2. The single-layer handpiece of a corrugating machine according to claim 1, wherein a perforated plate is further arranged at the right end opening of the straight barrel cavity, and a plurality of feeding holes are formed in the perforated plate.

3. The single-layer machine head of the corrugating machine according to claim 2, wherein a quick-connection device is further arranged outside the right end of the shunt shuttle body, and the quick-connection device comprises a first fan-shaped holding block, a second fan-shaped holding block and a third fan-shaped holding block which are sequentially arranged along the circumferential direction; the fan-shaped holding block comprises a first fan-shaped holding block, a second fan-shaped holding block, a third fan-shaped holding block, a first fan-shaped holding block, a second fan-shaped holding block, a first connecting block, a second fan-shaped holding block, a third fan-shaped holding block, a first connecting block, a second connecting block, a third fan-shaped holding block, a first fan-shaped holding block, a second connecting block, a third fan-shaped holding block, a first fan-shaped holding block, a second fan-shaped holding block, a third fan-shaped holding block, a first connecting block, a second fan-shaped holding block, a third fan-shaped holding block and a third fan-shaped holding block.
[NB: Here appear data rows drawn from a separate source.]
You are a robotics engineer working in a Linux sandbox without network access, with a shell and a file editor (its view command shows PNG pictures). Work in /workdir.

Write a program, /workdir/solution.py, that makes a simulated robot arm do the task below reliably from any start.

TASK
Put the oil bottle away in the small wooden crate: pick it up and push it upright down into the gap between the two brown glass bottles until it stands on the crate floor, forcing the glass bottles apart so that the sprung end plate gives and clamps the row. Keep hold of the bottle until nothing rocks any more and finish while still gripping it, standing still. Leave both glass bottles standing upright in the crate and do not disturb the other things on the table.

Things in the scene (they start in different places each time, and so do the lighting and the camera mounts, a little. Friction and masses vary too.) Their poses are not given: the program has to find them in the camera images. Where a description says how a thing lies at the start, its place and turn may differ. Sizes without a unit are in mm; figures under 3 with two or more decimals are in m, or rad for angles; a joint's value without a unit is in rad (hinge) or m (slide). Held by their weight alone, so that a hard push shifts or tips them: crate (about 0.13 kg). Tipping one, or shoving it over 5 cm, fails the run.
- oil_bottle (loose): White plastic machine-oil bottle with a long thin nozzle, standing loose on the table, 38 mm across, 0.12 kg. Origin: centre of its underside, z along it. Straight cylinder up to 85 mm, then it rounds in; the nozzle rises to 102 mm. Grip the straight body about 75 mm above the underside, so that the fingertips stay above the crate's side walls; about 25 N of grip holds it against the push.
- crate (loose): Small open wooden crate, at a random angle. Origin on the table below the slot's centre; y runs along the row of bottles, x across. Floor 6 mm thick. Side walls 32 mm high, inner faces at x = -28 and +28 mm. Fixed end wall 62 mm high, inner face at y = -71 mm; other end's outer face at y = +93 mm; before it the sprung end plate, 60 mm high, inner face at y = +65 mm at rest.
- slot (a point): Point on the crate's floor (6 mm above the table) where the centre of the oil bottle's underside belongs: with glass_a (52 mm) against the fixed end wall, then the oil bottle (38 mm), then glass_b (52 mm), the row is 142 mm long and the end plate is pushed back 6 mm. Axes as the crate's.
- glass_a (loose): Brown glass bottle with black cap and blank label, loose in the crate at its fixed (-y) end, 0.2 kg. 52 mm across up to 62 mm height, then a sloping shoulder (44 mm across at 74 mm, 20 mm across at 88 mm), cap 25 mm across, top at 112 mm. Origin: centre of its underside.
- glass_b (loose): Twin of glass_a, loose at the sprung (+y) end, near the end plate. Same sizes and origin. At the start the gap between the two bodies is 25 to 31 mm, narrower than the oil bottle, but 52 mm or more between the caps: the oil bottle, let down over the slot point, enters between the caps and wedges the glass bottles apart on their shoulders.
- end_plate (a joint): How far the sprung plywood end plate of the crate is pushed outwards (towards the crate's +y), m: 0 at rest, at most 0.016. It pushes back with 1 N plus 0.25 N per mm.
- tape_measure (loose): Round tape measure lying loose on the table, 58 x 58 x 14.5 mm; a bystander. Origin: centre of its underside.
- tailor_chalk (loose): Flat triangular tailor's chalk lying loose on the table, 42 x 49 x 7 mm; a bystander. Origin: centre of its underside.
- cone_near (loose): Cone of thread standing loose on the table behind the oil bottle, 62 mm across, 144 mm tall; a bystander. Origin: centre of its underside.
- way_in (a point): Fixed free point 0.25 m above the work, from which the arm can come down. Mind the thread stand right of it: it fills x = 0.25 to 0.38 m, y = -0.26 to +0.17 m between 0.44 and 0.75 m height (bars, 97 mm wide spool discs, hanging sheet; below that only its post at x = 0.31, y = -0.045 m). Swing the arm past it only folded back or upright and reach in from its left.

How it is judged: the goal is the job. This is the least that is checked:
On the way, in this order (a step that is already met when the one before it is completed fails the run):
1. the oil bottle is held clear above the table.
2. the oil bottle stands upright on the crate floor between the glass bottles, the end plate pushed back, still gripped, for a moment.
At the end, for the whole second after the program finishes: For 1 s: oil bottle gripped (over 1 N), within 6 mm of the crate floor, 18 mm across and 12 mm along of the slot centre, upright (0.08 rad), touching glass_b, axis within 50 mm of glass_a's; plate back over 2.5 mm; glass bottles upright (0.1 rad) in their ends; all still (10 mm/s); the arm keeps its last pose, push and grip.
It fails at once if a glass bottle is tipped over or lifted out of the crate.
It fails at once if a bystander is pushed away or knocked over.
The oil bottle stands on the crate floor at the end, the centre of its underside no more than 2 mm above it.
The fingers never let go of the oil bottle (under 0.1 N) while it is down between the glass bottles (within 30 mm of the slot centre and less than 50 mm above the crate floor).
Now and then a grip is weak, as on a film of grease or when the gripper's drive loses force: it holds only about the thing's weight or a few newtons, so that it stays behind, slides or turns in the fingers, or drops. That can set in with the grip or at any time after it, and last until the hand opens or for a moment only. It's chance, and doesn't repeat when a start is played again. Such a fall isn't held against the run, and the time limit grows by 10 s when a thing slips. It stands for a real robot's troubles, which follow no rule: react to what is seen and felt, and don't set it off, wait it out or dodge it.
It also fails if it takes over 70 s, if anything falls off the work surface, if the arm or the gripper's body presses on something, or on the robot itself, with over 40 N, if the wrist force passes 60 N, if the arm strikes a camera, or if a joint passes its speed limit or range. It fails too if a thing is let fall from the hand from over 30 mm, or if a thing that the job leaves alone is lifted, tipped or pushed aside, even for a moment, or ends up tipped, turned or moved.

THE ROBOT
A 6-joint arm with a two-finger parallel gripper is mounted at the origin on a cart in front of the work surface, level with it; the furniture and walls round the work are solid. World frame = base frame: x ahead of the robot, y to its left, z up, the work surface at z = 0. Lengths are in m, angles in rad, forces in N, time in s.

4. A single-layer handpiece of a corrugating machine according to claim 3, wherein the other end of the third sector-shaped holding block is provided with a first groove, correspondingly, the other end of the first sector-shaped holding block is provided with a notch, the inner wall of the notch is provided with a second groove, and the quick-connection device further comprises a screw rod and a nut sleeve; one end of the screw rod is rotatably inserted and connected into the first groove, the other end of the screw rod is movably embedded into the second groove, and the nut is sleeved with the other end of the screw rod in a threaded manner and is movably arranged in the notch.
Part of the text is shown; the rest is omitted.